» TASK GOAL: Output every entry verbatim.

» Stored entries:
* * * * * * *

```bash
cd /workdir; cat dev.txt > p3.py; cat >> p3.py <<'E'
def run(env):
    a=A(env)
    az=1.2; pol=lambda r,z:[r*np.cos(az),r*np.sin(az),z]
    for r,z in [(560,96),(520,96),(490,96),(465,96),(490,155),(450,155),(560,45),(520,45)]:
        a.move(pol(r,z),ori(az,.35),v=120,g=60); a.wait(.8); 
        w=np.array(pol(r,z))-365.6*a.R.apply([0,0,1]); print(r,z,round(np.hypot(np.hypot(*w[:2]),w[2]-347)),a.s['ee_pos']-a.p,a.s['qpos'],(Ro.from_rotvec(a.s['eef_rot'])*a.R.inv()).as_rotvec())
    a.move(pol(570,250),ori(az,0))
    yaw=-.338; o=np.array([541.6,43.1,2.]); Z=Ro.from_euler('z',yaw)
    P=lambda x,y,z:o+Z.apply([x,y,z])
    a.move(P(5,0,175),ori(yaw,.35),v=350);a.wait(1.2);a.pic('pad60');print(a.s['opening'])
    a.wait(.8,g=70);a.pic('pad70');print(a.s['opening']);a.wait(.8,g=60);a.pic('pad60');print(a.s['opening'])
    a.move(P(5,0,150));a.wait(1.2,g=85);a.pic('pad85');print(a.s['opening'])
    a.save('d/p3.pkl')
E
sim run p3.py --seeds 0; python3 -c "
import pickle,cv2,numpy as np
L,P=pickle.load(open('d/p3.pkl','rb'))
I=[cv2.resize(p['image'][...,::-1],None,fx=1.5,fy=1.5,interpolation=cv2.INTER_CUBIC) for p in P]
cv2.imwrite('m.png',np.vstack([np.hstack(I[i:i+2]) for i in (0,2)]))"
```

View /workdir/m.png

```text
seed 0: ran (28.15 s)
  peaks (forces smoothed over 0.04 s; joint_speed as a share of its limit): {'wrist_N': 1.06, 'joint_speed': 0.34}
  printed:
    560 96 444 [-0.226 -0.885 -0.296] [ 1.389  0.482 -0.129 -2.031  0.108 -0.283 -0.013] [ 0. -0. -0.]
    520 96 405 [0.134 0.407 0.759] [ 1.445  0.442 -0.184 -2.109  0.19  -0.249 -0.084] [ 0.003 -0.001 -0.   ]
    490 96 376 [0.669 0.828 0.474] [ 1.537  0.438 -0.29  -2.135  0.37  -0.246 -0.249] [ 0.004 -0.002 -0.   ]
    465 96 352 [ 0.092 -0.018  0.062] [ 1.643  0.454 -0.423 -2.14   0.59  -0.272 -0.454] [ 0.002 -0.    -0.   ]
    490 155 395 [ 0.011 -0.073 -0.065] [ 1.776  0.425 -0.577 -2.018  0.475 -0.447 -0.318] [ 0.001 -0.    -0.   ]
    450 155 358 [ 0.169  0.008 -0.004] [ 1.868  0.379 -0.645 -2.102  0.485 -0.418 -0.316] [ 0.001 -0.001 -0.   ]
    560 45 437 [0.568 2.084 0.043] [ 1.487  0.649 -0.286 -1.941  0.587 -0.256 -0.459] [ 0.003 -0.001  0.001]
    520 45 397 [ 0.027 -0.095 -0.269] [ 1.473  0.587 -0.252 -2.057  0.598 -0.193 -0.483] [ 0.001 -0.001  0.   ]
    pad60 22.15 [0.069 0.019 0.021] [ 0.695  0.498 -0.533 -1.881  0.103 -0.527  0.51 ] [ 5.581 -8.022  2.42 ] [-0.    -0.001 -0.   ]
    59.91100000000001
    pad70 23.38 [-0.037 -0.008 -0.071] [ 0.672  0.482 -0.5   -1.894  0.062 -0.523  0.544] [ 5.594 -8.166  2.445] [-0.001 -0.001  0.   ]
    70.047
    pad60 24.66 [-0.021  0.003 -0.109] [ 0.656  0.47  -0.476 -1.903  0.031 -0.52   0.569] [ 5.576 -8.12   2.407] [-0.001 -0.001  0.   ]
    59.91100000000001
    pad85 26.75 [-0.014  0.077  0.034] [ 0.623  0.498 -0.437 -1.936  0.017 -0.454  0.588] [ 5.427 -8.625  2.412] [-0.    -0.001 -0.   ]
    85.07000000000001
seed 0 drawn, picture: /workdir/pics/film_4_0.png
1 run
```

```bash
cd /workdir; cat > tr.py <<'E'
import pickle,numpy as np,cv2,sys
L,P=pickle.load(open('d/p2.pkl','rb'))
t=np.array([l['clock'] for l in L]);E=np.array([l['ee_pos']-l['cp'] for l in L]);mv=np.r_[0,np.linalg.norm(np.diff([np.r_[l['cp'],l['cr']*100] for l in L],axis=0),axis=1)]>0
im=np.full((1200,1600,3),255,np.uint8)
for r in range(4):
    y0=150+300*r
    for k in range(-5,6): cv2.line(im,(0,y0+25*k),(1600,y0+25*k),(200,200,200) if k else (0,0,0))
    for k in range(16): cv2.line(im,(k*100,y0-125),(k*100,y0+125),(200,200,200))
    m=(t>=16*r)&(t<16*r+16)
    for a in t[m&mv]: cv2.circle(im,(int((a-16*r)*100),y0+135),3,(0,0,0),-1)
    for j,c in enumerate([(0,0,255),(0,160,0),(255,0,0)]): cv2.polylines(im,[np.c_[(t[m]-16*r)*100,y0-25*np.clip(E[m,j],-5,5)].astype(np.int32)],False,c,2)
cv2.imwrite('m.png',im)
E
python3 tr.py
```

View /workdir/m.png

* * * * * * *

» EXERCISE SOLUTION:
```bash
cd /workdir; cat dev.txt > p3.py; cat >> p3.py <<'E'
def run(env):
    a=A(env)
    az=1.2; pol=lambda r,z:[r*np.cos(az),r*np.sin(az),z]
    for r,z in [(560,96),(520,96),(490,96),(465,96),(490,155),(450,155),(560,45),(520,45)]:
        a.move(pol(r,z),ori(az,.35),v=120,g=60); a.wait(.8); 
        w=np.array(pol(r,z))-365.6*a.R.apply([0,0,1]); print(r,z,round(np.hypot(np.hypot(*w[:2]),w[2]-347)),a.s['ee_pos']-a.p,a.s['qpos'],(Ro.from_rotvec(a.s['eef_rot'])*a.R.inv()).as_rotvec())
    a.move(pol(570,250),ori(az,0))
    yaw=-.338; o=np.array([541.6,43.1,2.]); Z=Ro.from_euler('z',yaw)
    P=lambda x,y,z:o+Z.apply([x,y,z])
    a.move(P(5,0,175),ori(yaw,.35),v=350);a.wait(1.2);a.pic('pad60');print(a.s['opening'])
    a.wait(.8,g=70);a.pic('pad70');print(a.s['opening']);a.wait(.8,g=60);a.pic('pad60');print(a.s['opening'])
    a.move(P(5,0,150));a.wait(1.2,g=85);a.pic('pad85');print(a.s['opening'])
    a.save('d/p3.pkl')
E
sim run p3.py --seeds 0; python3 -c "
import pickle,cv2,numpy as np
L,P=pickle.load(open('d/p3.pkl','rb'))
I=[cv2.resize(p['image'][...,::-1],None,fx=1.5,fy=1.5,interpolation=cv2.INTER_CUBIC) for p in P]
cv2.imwrite('m.png',np.vstack([np.hstack(I[i:i+2]) for i in (0,2)]))"
```

View /workdir/m.png

```text
seed 0: ran (28.15 s)
  peaks (forces smoothed over 0.04 s; joint_speed as a share of its limit): {'wrist_N': 1.06, 'joint_speed': 0.34}
  printed:
    560 96 444 [-0.226 -0.885 -0.296] [ 1.389  0.482 -0.129 -2.031  0.108 -0.283 -0.013] [ 0. -0. -0.]
    520 96 405 [0.134 0.407 0.759] [ 1.445  0.442 -0.184 -2.109  0.19  -0.249 -0.084] [ 0.003 -0.001 -0.   ]
    490 96 376 [0.669 0.828 0.474] [ 1.537  0.438 -0.29  -2.135  0.37  -0.246 -0.249] [ 0.004 -0.002 -0.   ]
    465 96 352 [ 0.092 -0.018  0.062] [ 1.643  0.454 -0.423 -2.14   0.59  -0.272 -0.454] [ 0.002 -0.    -0.   ]
    490 155 395 [ 0.011 -0.073 -0.065] [ 1.776  0.425 -0.577 -2.018  0.475 -0.447 -0.318] [ 0.001 -0.    -0.   ]
    450 155 358 [ 0.169  0.008 -0.004] [ 1.868  0.379 -0.645 -2.102  0.485 -0.418 -0.316] [ 0.001 -0.001 -0.   ]
    560 45 437 [0.568 2.084 0.043] [ 1.487  0.649 -0.286 -1.941  0.587 -0.256 -0.459] [ 0.003 -0.001  0.001]
    520 45 397 [ 0.027 -0.095 -0.269] [ 1.473  0.587 -0.252 -2.057  0.598 -0.193 -0.483] [ 0.001 -0.001  0.   ]
    pad60 22.15 [0.069 0.019 0.021] [ 0.695  0.498 -0.533 -1.881  0.103 -0.527  0.51 ] [ 5.581 -8.022  2.42 ] [-0.    -0.001 -0.   ]
    59.91100000000001
    pad70 23.38 [-0.037 -0.008 -0.071] [ 0.672  0.482 -0.5   -1.894  0.062 -0.523  0.544] [ 5.594 -8.166  2.445] [-0.001 -0.001  0.   ]
    70.047
    pad60 24.66 [-0.021  0.003 -0.109] [ 0.656  0.47  -0.476 -1.903  0.031 -0.52   0.569] [ 5.576 -8.12   2.407] [-0.001 -0.001  0.   ]
    59.91100000000001
    pad85 26.75 [-0.014  0.077  0.034] [ 0.623  0.498 -0.437 -1.936  0.017 -0.454  0.588] [ 5.427 -8.625  2.412] [-0.    -0.001 -0.   ]
    85.07000000000001
seed 0 drawn, picture: /workdir/pics/film_4_0.png
1 run
```

```bash
cd /workdir; cat > tr.py <<'E'
import pickle,numpy as np,cv2,sys
L,P=pickle.load(open('d/p2.pkl','rb'))
t=np.array([l['clock'] for l in L]);E=np.array([l['ee_pos']-l['cp'] for l in L]);mv=np.r_[0,np.linalg.norm(np.diff([np.r_[l['cp'],l['cr']*100] for l in L],axis=0),axis=1)]>0
im=np.full((1200,1600,3),255,np.uint8)
for r in range(4):
    y0=150+300*r
    for k in range(-5,6): cv2.line(im,(0,y0+25*k),(1600,y0+25*k),(200,200,200) if k else (0,0,0))
    for k in range(16): cv2.line(im,(k*100,y0-125),(k*100,y0+125),(200,200,200))
    m=(t>=16*r)&(t<16*r+16)
    for a in t[m&mv]: cv2.circle(im,(int((a-16*r)*100),y0+135),3,(0,0,0),-1)
    for j,c in enumerate([(0,0,255),(0,160,0),(255,0,0)]): cv2.polylines(im,[np.c_[(t[m]-16*r)*100,y0-25*np.clip(E[m,j],-5,5)].astype(np.int32)],False,c,2)
cv2.imwrite('m.png',im)
E
python3 tr.py
```

View /workdir/m.png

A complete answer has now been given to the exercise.